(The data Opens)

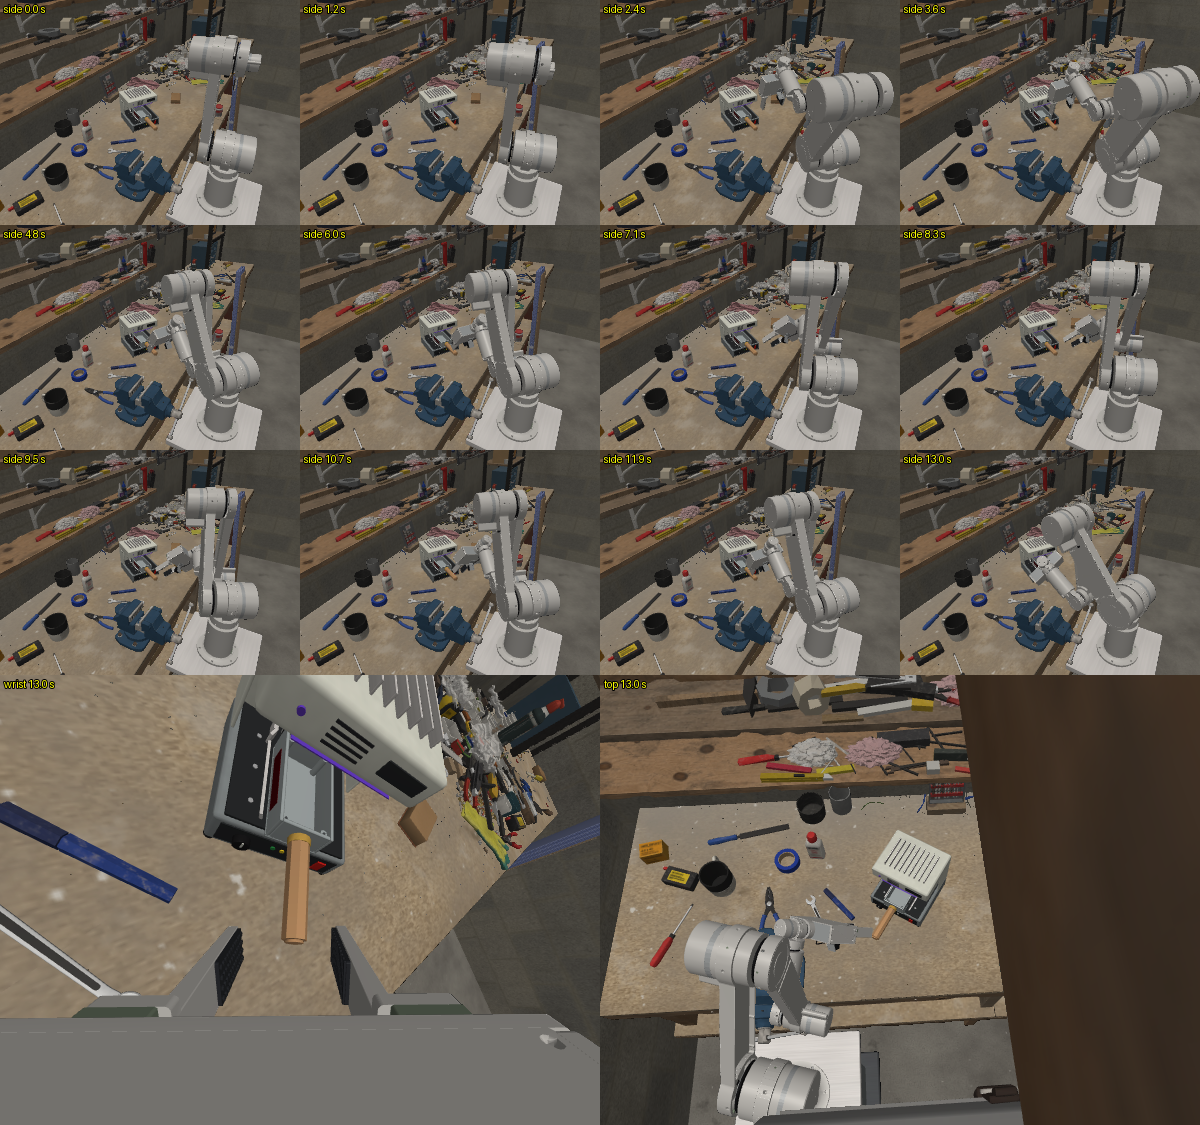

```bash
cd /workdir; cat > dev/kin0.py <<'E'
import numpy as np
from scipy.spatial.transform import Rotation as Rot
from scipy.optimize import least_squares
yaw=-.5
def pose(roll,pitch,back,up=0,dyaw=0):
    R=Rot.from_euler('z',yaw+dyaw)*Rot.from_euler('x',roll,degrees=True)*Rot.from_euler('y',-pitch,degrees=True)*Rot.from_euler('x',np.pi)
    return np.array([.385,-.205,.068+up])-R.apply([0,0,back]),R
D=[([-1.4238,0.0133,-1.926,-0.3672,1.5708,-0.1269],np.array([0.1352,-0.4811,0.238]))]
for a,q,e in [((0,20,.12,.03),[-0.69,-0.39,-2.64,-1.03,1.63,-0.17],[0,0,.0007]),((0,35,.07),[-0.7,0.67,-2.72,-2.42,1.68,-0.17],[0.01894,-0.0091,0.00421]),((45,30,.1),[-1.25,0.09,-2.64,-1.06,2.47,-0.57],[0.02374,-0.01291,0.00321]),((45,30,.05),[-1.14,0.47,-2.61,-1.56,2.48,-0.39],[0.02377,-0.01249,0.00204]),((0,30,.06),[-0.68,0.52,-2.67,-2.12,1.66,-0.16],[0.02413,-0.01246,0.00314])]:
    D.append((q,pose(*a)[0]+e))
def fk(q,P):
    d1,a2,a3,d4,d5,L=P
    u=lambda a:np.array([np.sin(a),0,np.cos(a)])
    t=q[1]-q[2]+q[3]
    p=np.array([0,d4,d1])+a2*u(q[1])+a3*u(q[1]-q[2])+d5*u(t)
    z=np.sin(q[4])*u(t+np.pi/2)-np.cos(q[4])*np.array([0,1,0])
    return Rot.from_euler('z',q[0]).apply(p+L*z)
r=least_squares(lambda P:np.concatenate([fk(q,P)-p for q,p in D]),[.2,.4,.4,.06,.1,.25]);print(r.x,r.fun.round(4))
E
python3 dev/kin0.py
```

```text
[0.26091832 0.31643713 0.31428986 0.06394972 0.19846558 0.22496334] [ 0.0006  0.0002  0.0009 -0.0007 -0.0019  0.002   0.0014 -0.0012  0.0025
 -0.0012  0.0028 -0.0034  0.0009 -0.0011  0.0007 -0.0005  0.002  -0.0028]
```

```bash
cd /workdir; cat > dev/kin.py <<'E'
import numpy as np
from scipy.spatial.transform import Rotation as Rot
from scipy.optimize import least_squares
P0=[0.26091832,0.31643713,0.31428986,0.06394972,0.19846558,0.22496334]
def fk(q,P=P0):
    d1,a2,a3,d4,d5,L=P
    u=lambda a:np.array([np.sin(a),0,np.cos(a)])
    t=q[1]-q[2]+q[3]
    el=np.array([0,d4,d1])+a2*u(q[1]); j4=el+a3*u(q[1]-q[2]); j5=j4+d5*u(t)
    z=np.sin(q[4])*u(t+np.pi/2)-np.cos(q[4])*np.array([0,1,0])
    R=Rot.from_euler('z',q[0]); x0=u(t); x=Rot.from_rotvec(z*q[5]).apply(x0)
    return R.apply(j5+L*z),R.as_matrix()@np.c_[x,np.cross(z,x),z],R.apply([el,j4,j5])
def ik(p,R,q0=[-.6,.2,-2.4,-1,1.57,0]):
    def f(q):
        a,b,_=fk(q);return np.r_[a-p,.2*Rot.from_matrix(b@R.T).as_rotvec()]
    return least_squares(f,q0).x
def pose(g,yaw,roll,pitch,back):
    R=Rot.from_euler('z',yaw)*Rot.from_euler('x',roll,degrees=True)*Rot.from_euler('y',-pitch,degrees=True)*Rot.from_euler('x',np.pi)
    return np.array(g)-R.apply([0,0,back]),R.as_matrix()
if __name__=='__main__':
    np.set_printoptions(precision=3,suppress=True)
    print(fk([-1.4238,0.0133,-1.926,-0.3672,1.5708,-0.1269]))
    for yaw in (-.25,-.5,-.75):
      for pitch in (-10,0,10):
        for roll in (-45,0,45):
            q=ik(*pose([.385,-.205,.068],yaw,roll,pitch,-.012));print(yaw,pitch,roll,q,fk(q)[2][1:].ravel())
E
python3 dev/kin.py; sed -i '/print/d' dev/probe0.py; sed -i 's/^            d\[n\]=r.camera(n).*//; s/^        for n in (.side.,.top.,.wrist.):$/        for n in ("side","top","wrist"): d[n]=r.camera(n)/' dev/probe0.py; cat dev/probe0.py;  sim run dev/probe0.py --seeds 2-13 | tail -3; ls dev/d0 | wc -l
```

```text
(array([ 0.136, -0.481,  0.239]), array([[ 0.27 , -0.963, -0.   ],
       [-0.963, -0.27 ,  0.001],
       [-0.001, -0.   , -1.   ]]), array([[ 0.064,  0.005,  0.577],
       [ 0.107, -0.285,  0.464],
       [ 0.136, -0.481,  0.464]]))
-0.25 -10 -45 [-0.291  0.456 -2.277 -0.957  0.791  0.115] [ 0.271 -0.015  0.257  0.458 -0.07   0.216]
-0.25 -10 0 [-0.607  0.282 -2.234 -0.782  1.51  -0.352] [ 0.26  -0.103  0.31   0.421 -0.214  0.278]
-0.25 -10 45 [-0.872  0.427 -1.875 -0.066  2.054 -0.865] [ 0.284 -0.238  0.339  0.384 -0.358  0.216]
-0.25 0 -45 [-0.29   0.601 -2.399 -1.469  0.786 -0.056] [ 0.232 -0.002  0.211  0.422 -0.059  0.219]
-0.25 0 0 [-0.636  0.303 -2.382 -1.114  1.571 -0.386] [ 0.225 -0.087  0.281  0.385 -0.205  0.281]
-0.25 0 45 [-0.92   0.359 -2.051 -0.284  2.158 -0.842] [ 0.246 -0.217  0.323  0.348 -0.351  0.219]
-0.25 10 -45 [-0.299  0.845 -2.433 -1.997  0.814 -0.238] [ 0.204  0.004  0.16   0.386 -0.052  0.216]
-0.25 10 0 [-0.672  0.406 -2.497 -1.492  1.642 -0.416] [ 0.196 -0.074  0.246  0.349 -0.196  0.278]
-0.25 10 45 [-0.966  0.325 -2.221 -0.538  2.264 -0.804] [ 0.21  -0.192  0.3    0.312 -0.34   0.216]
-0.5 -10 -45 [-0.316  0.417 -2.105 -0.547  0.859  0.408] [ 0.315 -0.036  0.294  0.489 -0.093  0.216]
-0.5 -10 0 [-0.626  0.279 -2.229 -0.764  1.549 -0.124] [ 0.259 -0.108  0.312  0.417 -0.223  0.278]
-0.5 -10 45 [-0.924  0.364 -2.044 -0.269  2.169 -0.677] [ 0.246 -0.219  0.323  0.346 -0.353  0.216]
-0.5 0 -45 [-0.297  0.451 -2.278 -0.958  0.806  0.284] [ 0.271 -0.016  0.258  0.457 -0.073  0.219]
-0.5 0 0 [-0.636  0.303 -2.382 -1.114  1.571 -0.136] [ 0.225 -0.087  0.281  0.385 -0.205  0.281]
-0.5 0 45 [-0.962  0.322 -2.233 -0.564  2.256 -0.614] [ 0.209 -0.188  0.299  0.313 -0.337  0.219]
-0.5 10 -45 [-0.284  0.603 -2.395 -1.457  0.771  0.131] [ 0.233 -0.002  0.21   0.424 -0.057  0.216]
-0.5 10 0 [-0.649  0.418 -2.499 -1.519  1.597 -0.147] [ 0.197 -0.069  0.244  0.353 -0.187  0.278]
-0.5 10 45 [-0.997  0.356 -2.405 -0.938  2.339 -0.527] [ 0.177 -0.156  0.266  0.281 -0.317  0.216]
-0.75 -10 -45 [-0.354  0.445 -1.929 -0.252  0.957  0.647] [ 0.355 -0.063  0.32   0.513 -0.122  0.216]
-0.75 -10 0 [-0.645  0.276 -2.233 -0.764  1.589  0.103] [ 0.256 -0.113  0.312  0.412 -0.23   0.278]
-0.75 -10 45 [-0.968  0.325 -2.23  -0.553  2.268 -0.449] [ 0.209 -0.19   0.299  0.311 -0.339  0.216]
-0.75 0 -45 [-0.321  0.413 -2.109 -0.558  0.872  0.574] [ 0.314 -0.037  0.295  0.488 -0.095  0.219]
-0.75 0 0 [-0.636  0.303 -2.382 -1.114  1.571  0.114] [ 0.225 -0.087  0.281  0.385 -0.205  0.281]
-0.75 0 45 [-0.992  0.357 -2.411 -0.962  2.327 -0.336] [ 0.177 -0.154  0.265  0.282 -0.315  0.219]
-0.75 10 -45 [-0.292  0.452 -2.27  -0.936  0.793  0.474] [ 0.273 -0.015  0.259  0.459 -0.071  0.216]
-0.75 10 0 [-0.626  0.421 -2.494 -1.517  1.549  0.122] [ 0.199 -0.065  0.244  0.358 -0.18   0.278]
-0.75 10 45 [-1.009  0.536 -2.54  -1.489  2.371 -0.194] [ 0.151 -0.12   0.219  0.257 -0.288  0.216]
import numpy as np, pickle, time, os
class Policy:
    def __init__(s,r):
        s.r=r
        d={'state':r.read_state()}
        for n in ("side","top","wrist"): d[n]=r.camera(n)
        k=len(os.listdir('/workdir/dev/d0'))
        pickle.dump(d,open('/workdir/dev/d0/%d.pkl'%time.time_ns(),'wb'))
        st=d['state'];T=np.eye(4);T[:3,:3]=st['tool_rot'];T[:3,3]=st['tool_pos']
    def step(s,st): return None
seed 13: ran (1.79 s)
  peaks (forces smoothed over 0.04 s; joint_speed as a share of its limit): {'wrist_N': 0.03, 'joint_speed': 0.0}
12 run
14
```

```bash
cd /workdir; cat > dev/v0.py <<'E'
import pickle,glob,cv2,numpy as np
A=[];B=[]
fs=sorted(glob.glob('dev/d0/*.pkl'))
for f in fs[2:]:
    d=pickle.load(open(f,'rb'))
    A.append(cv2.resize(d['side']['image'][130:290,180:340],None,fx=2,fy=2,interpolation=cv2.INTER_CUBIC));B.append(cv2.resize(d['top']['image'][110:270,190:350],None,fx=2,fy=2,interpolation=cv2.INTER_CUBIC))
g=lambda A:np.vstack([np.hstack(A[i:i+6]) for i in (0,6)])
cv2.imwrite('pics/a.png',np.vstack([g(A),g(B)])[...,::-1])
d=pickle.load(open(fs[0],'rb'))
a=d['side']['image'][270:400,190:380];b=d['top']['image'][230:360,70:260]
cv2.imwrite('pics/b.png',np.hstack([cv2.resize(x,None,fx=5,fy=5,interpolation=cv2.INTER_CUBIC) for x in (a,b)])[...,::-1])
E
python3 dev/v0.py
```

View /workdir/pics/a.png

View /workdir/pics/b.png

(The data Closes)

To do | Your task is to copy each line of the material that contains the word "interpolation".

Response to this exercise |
    A.append(cv2.resize(d['side']['image'][130:290,180:340],None,fx=2,fy=2,interpolation=cv2.INTER_CUBIC));B.append(cv2.resize(d['top']['image'][110:270,190:350],None,fx=2,fy=2,interpolation=cv2.INTER_CUBIC))
cv2.imwrite('pics/b.png',np.hstack([cv2.resize(x,None,fx=5,fy=5,interpolation=cv2.INTER_CUBIC) for x in (a,b)])[...,::-1])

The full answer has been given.